Diary of a Visiting Assistant Professor, weeks 26 and 27: in which I assess students’ demeanors

Having worked with the Teaching Resource Center at UVA, and being generally interested in pedagogy, I’ve attended a lot of talks about teaching strategies. One particular anecdote from such a talk has stuck with me. The presenter (a psychology professor) was approached at the end of a semester by a student who had been generally disengaged, seeming to stare off into space during class and turning in mediocre work. On the last day, while exiting the room, the student sauntered over to the professor and told him, in a monotone, “this is probably the best class I’ve ever taken.”

The anecdote sticks with me in part because it’s funny (the presenter did a great impersonation of a slouching, morose student), but also because the lesson is clear: we can’t always tell how our students are reacting to the class. Sometimes a student who seems tuned out and disengaged is in fact learning a lot, and sometimes (hopefully less often) students’ active participation and stellar work might mask their animosity, revealed only in the end-of-term evaluation.

I’ve been thinking about that anecdote lately because in one of the courses I’m teaching our discussions rarely get off the ground: even the students who participate don’t seem to engage with each other, meaning I ask questions and get short, conversation-stopping answers. It’s a literature course for non-majors, and our theme is “school stories.” I’ve taught a similar course before, and we’re reading a variety of novels, short stories, and poems, ranging from Tom Brown’s Schooldays to Harry Potter to Never Let Me Go. Last time I taught the course it went great, and I’ve never really had much trouble getting students to participate. So I found myself wondering, what’s wrong this semester? And I did what I thought made the most sense: I asked my students.
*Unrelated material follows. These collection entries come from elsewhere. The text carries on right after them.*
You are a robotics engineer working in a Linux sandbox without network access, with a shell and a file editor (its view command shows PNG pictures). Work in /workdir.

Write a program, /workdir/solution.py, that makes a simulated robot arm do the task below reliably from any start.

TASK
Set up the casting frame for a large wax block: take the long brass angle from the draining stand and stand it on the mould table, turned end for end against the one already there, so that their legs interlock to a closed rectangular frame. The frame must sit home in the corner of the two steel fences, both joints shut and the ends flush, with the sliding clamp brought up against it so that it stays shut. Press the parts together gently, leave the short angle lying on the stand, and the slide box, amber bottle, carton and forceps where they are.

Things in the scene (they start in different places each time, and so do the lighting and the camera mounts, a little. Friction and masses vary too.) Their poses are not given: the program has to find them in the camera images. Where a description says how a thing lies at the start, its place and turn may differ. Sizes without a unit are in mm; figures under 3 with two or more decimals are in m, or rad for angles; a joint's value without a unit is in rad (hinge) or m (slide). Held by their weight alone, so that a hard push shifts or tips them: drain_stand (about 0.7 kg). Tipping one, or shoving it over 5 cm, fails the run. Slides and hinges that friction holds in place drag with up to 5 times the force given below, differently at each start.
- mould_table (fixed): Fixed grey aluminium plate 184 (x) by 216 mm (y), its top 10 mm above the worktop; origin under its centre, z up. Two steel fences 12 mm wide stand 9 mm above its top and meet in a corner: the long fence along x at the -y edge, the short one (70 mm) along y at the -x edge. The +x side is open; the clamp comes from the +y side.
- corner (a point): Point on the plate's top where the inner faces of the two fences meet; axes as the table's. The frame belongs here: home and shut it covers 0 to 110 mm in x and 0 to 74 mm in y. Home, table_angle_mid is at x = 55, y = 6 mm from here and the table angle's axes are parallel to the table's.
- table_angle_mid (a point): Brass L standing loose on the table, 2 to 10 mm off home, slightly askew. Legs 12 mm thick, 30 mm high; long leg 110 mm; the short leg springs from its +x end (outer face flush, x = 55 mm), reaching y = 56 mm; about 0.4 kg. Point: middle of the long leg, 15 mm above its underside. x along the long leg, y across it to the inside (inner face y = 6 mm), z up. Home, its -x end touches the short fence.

I’ve given a mid-semester evaluation in just about every class I’ve ever taught. The TRC recommends them, and so do Berkeley’s Center for Teaching and Learning and Princeton’s McGraw Center and the Chronicle‘s Profhacker, among many others. Since all groups of students differ slightly, these midterm evals help me make minor alterations (sometimes I’ll cut back the reading, or shift the time discussion questions are due). I often include course-specific or diagnostic questions (on a scale of 1-5, how much of the reading do students complete; or, how would they assess their own participation) and I always ask three general questions, or a variation of them:

  • What is working well/helping you learn?
  • What is not working well/impeding your learning?
  • What changes would you like to see in the rest of the semester?

The evaluations are anonymous, and as with any such exercise I try to ignore the outliers and focus on majority opinions.

In this class one thing was clearly the most useful for students: class discussions. This surprised me a little, but upon reflection makes some sense. The class is composed entirely of non-majors, with a nearly even mix of freshman, sophomores, juniors, and seniors. That’s a lot of differing expectations, and clearly not everyone is used to a seminar-style class. Nobody listed discussions as impeding their learning or going horribly wrong, and I’ll keep working on getting them to engage a bit more with each other. I have a handful of discussion strategies I’ll break out over the next couple weeks (and I’m sure I’ll write about them here), but the midterm evaluation made me feel much better about how this class is going.

(I began this post planning to discuss some strategies I’ve been using in this course to improve students’ writing, but I think I’ll save that for next week.)

Do you give mid-term evaluations in your classes? Do you find them helpful? How do you gauge your students’ engagement with your course?